Ryan may insist that his view is based on “reason and science,” but there is no consensus about when human life begins among scientists, philosophers, ethicists, or sociologists. Embryonic development is a process. There is no scientific consensus on what marker should be used — is it when the soul arises? Consciousness, brain function? Some biologists argue that life begins at fertilization, some at gastrulation, some at birth. The medical community is also split on the issue. If fertilization is the start of life, then are all objects, such as hydatidiform moles, created by the union of sperm and egg also life? Michael Gazzaniga, a biopsychologist who served on George Bush’s bioethics council in 2006 has stated:
A fertilized embryo is not a human – it needs a uterus, and at least six months of gestation and development, growth and neuron formation, and cell duplication to become human. To give an embryo created for biomedical research the same status even as one created for in vitro fertilization (IVF), let alone one created naturally, is patently absurd. When a Home Depot burns down, the headline in the paper is not “30 Houses Burn Down.” It is “Home Depot Burned Down.”
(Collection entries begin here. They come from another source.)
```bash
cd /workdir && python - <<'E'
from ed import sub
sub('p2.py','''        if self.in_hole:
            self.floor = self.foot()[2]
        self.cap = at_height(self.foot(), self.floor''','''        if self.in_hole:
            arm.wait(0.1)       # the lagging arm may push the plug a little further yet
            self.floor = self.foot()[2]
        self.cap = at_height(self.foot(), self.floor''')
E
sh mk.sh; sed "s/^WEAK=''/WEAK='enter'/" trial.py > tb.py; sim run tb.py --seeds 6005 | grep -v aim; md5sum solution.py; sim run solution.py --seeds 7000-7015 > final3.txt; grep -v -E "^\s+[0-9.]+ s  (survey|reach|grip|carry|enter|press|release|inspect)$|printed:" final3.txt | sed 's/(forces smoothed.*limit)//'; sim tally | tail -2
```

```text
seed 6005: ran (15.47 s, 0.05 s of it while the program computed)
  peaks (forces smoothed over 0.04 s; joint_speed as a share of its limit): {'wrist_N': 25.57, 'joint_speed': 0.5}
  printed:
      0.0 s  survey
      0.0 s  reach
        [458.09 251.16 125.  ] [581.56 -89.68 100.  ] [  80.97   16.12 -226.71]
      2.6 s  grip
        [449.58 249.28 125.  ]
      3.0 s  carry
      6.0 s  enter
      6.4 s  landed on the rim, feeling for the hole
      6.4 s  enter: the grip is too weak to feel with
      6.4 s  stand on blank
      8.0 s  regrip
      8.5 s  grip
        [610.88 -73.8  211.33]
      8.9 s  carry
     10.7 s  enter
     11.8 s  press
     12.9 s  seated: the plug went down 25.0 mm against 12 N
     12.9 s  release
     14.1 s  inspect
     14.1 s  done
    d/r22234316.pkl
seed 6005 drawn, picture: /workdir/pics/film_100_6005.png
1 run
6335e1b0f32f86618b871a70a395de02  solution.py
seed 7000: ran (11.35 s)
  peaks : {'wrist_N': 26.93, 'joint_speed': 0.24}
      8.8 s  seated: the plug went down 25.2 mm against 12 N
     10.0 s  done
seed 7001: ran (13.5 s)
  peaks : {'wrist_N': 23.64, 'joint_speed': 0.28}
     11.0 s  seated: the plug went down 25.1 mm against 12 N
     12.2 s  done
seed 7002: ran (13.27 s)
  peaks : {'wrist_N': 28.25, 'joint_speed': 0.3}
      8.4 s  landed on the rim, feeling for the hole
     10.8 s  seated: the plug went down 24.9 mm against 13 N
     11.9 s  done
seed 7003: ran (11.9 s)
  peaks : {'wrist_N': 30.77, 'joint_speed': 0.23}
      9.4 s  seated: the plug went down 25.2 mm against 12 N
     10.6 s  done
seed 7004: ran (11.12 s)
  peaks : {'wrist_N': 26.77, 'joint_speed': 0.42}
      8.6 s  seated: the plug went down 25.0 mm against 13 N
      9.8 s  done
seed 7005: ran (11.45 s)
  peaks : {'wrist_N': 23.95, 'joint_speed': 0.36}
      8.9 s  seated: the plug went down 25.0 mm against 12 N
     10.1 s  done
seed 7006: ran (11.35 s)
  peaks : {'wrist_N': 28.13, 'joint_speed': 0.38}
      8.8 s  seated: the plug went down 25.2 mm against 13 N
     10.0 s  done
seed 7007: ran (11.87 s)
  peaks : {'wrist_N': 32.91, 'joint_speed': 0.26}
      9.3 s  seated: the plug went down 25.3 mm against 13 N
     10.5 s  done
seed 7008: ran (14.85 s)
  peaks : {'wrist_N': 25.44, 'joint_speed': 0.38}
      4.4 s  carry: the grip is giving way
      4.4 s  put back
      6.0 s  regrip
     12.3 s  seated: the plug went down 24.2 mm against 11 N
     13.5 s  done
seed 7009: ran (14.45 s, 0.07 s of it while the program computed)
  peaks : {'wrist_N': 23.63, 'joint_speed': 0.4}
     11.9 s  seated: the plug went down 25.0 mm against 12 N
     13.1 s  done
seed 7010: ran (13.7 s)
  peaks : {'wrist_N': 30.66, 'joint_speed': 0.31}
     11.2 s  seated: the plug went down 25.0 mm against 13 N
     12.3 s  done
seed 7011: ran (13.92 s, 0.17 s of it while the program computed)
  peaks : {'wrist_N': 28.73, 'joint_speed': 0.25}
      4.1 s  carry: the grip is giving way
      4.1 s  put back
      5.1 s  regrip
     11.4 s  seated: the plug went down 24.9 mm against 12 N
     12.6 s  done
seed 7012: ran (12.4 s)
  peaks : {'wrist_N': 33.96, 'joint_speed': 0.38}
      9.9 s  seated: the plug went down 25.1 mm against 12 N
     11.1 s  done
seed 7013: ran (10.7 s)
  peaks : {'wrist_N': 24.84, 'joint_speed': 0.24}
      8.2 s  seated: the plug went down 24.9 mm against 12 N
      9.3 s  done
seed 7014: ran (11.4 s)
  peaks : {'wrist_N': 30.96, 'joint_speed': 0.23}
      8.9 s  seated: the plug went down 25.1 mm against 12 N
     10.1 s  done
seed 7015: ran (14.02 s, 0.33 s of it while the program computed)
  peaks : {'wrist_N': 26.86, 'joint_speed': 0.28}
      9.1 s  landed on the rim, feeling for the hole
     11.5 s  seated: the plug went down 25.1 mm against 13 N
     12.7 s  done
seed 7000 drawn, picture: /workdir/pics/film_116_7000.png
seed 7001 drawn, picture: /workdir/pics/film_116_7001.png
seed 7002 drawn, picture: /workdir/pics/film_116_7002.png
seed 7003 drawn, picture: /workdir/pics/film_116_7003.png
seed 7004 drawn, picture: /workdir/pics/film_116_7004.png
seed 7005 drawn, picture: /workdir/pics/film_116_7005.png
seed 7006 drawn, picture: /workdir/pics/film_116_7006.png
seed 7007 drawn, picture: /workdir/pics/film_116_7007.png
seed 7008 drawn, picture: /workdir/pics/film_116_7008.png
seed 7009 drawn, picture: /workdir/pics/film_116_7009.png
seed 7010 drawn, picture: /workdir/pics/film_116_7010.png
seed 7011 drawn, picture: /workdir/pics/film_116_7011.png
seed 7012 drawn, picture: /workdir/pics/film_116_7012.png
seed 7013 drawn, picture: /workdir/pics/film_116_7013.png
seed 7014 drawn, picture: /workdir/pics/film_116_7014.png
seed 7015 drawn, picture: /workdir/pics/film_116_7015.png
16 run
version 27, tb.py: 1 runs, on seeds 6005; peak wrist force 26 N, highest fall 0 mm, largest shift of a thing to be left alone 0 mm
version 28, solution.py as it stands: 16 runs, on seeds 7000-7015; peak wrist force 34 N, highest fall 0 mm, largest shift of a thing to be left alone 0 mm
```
With nearly one week left before Election Day, it’s unlikely that undecided voters will delve very deep to explore what’s radical about the Romney-Ryan ticket, or what makes their religious views so dangerous to the country. Both men are adept enough at hiding their allegiance to the extreme fringe of their party and its fervent desire to dictate people’s moral choices, emphasizing instead their love of small government, and mischaracterizing their most partisan efforts as shining examples of cooperation. When Ryan is asked about the Sanctity of Life Bill he is so proud of, he describes it as a bi-partisan effort, even though the bill was passed with 235 Republican and only 16 Democratic votes – the latter given only on condition that language about forcible rape be removed. As the GOP spends its final millions of dollars on TV ads they will continue to steer voters away from this issue. Let’s hope they recall that pause and the look in Ryan’s eyes.